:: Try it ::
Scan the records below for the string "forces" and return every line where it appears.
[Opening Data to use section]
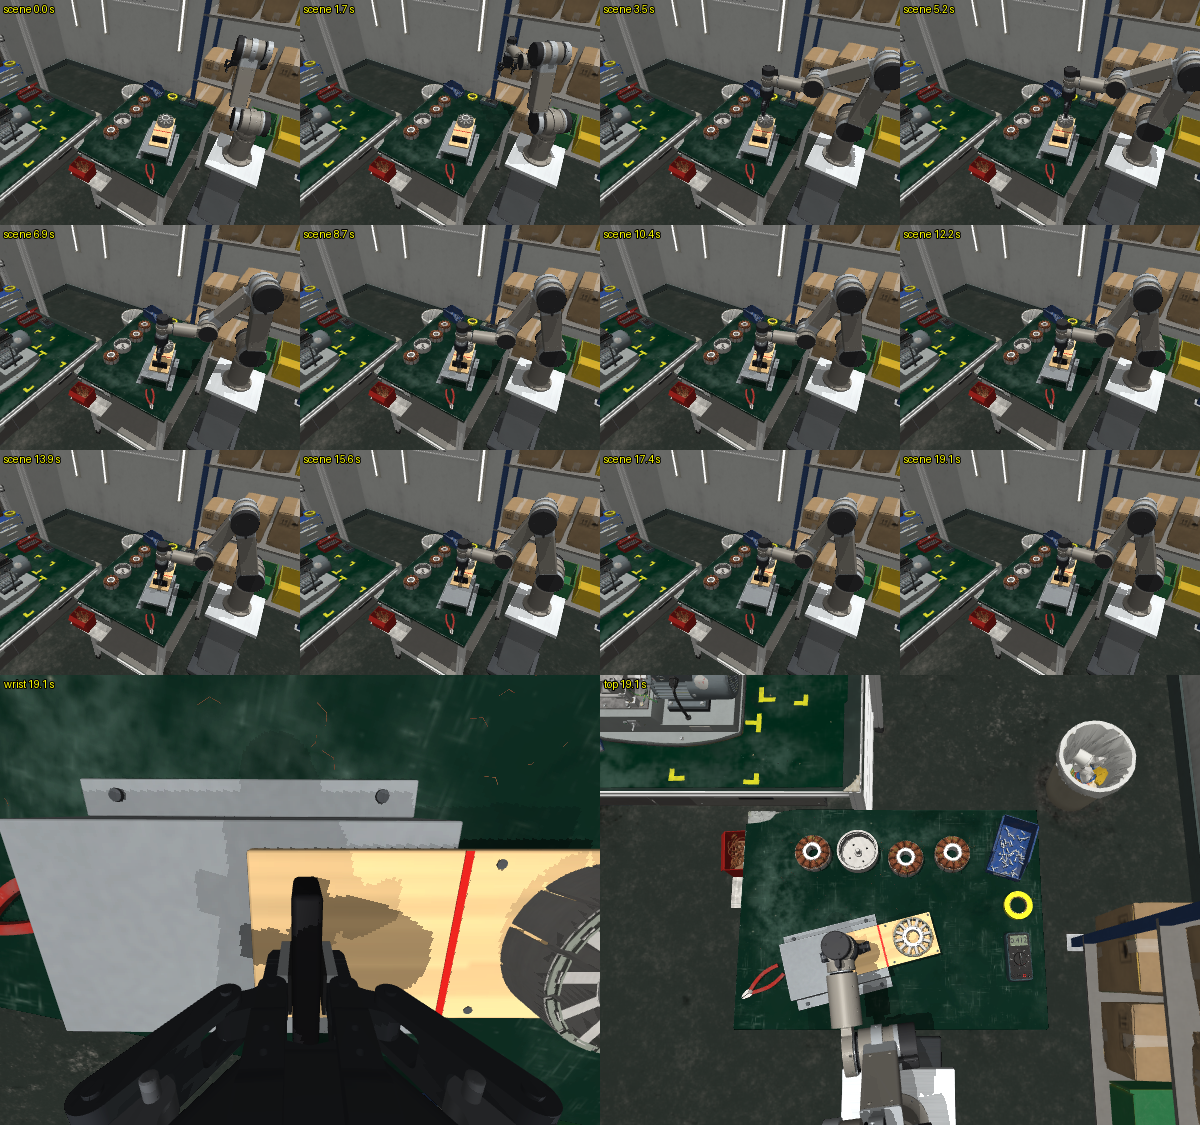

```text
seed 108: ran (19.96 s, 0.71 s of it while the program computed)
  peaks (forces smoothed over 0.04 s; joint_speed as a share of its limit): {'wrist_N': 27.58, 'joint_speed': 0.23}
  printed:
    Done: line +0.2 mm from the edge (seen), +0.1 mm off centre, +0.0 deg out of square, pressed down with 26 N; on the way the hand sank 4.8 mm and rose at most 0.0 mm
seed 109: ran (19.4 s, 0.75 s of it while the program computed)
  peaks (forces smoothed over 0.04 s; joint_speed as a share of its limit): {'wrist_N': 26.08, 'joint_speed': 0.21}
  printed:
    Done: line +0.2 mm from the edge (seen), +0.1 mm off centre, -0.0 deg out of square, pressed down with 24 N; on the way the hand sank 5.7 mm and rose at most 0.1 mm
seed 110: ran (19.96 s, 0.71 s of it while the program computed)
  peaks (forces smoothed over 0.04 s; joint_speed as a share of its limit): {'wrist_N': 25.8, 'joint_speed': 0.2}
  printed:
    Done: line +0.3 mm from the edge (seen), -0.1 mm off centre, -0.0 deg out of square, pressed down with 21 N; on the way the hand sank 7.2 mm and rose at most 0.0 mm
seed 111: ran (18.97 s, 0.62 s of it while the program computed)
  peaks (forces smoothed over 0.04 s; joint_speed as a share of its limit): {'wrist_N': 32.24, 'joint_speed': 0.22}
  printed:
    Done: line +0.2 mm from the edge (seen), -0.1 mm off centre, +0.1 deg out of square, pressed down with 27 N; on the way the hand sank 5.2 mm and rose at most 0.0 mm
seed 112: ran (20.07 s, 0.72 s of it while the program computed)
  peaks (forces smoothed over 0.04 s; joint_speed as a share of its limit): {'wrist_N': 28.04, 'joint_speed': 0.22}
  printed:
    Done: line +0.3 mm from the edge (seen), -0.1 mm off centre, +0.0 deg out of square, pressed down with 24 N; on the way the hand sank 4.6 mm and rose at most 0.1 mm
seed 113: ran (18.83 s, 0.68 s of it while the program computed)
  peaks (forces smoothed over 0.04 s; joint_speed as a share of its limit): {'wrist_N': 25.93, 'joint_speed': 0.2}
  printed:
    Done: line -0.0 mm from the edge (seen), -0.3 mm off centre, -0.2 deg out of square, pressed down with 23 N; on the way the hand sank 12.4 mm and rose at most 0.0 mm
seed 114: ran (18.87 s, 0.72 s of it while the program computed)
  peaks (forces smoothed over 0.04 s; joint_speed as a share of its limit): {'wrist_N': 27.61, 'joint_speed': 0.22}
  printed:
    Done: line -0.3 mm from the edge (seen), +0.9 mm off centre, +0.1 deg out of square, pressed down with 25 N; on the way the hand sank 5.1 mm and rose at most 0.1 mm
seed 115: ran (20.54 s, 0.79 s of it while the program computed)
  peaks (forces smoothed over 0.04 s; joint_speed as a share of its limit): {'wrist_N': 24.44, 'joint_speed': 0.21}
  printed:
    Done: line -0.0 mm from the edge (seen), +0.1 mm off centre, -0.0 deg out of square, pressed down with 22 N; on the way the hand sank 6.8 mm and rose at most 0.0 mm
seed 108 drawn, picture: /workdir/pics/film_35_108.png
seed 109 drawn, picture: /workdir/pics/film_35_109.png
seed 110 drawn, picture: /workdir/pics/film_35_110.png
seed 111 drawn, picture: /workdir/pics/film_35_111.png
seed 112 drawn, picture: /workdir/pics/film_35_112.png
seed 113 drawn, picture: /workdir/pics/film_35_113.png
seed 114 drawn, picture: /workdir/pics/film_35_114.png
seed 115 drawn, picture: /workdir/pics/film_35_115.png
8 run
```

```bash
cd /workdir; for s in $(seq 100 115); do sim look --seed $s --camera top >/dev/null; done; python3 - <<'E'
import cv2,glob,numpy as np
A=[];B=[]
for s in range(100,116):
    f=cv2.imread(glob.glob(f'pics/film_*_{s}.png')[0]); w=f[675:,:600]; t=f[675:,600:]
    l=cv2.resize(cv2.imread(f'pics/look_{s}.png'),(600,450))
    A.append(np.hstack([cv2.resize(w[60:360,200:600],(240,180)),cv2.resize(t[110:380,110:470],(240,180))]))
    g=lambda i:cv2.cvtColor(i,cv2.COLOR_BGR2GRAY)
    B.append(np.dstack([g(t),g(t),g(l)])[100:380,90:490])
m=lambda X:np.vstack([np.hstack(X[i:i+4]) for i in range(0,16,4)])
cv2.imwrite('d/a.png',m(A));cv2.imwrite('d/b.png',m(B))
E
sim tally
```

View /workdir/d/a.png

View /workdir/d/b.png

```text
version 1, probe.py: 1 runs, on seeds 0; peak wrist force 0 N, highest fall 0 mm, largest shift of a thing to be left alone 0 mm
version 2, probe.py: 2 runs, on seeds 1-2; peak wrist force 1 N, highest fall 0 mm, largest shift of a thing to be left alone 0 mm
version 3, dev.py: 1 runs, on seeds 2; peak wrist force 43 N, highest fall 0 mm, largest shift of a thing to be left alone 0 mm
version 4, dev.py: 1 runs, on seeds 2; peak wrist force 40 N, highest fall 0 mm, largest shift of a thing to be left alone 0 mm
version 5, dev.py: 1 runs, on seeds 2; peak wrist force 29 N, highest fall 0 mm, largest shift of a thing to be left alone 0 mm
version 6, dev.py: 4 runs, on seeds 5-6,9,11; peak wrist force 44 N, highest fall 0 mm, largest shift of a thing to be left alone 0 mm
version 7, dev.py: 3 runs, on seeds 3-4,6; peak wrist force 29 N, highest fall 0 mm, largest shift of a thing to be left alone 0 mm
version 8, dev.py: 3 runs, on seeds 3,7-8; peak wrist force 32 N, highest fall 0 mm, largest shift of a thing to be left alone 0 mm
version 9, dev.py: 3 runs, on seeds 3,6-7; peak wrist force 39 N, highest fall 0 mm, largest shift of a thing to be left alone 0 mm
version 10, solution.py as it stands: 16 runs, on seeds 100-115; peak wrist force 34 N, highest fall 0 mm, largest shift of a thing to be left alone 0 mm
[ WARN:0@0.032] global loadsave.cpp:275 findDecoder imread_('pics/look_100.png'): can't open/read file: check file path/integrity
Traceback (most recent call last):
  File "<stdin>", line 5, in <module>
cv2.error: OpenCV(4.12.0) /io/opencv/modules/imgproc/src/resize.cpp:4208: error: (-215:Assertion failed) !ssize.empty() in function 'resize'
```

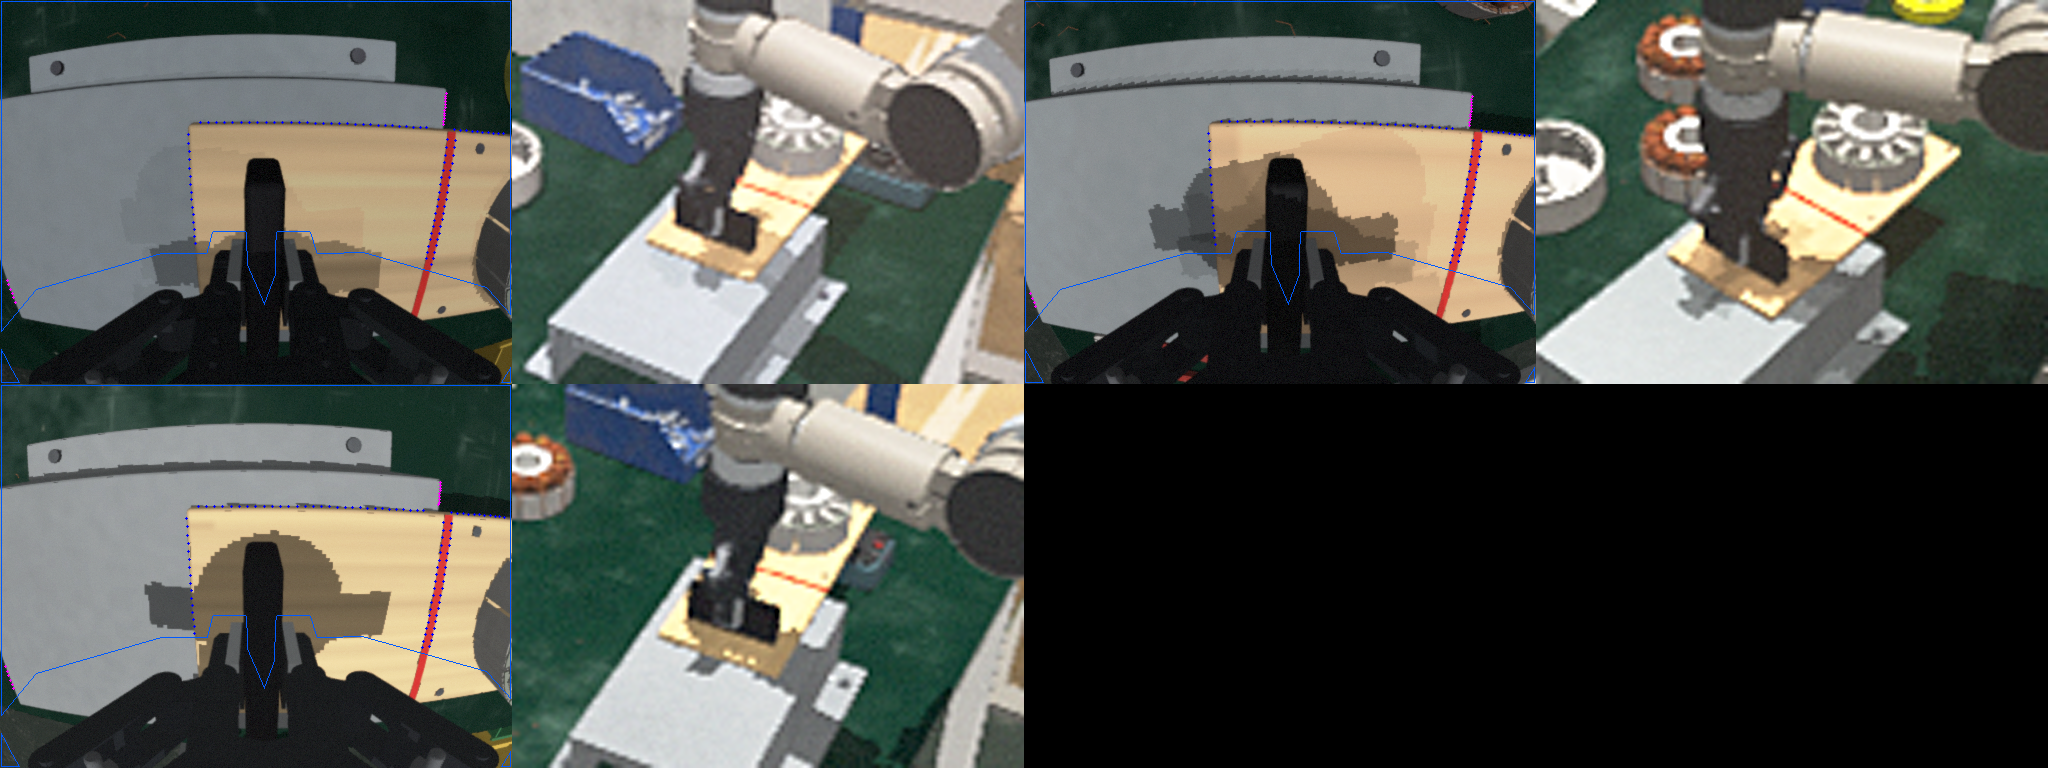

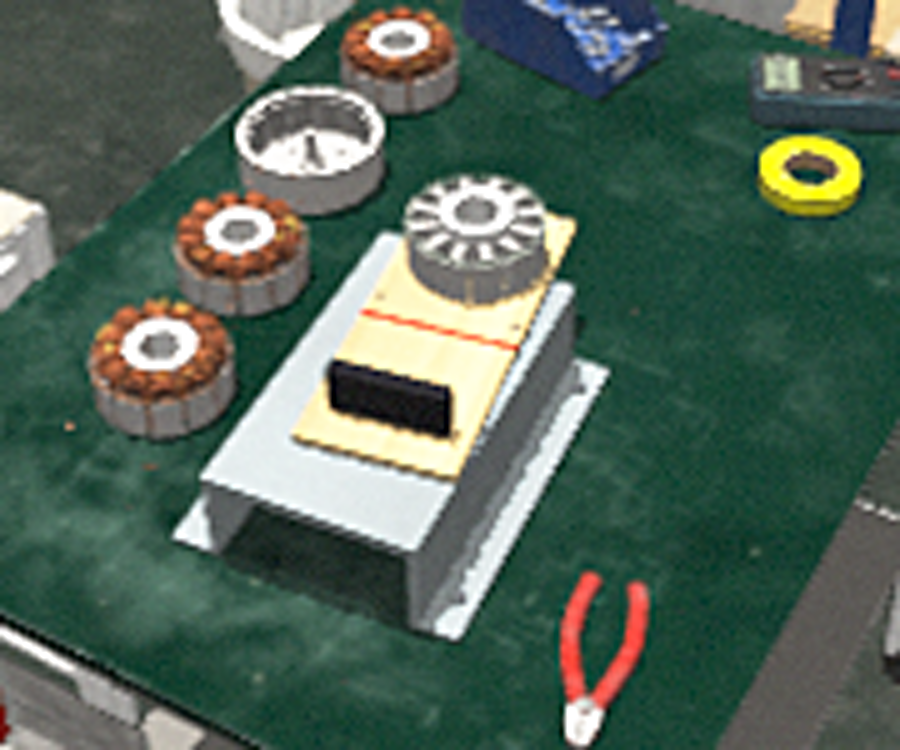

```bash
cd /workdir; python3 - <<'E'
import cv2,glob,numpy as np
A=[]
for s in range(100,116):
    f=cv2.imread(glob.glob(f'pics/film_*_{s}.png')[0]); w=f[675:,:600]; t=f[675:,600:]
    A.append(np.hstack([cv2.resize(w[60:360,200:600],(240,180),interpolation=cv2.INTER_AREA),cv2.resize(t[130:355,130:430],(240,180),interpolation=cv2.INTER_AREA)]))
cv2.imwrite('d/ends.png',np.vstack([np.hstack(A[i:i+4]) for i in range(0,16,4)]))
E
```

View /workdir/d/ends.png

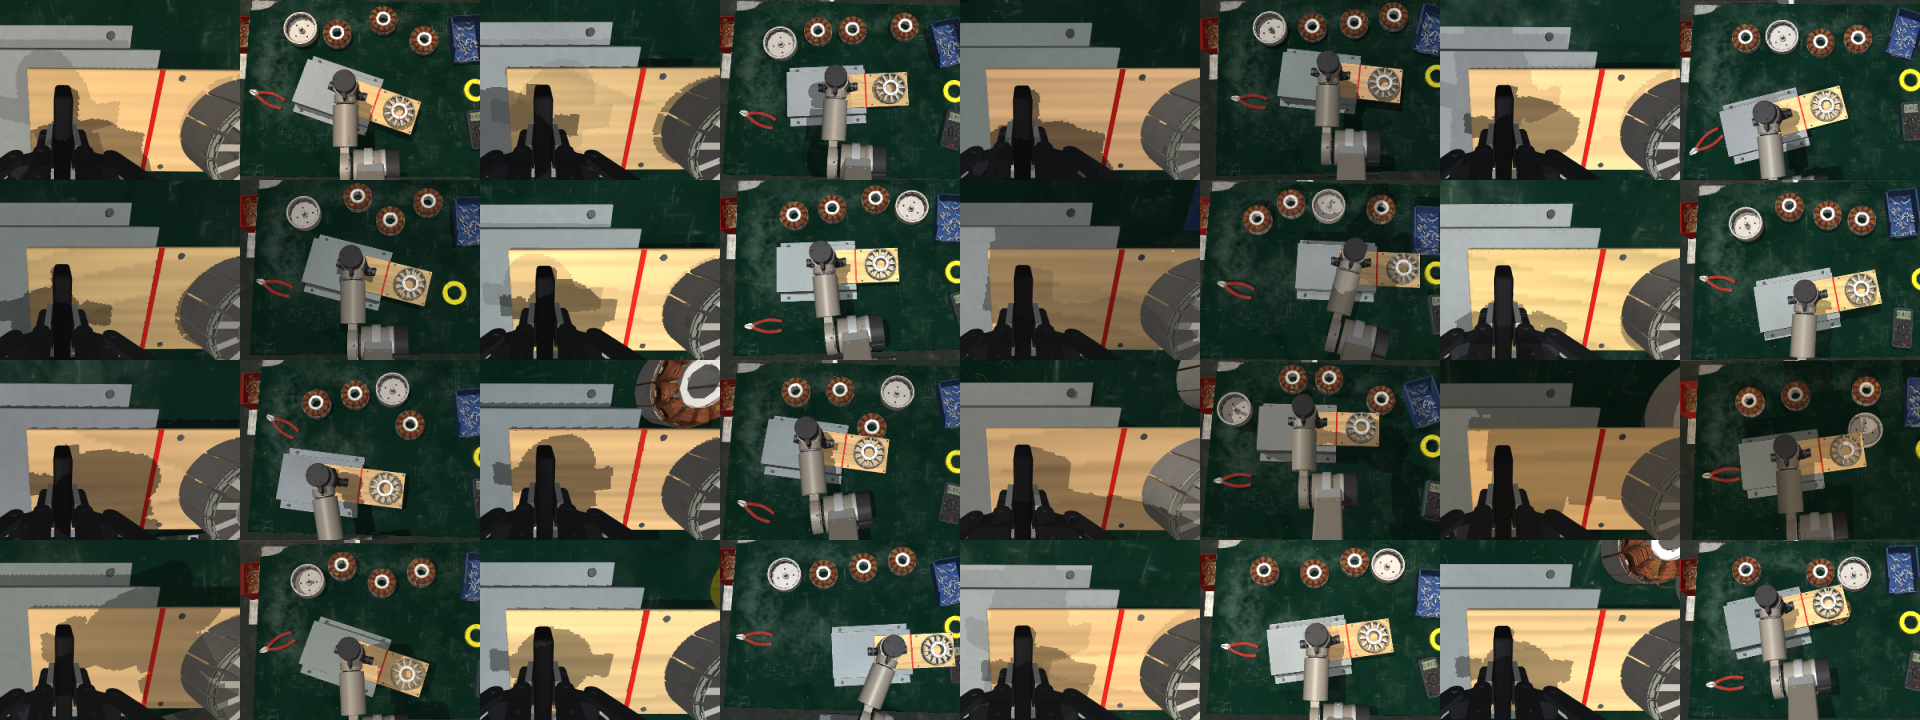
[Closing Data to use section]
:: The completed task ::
  peaks (forces smoothed over 0.04 s; joint_speed as a share of its limit): {'wrist_N': 27.58, 'joint_speed': 0.23}
  peaks (forces smoothed over 0.04 s; joint_speed as a share of its limit): {'wrist_N': 26.08, 'joint_speed': 0.21}
  peaks (forces smoothed over 0.04 s; joint_speed as a share of its limit): {'wrist_N': 25.8, 'joint_speed': 0.2}
  peaks (forces smoothed over 0.04 s; joint_speed as a share of its limit): {'wrist_N': 32.24, 'joint_speed': 0.22}
  peaks (forces smoothed over 0.04 s; joint_speed as a share of its limit): {'wrist_N': 28.04, 'joint_speed': 0.22}
  peaks (forces smoothed over 0.04 s; joint_speed as a share of its limit): {'wrist_N': 25.93, 'joint_speed': 0.2}
  peaks (forces smoothed over 0.04 s; joint_speed as a share of its limit): {'wrist_N': 27.61, 'joint_speed': 0.22}
  peaks (forces smoothed over 0.04 s; joint_speed as a share of its limit): {'wrist_N': 24.44, 'joint_speed': 0.21}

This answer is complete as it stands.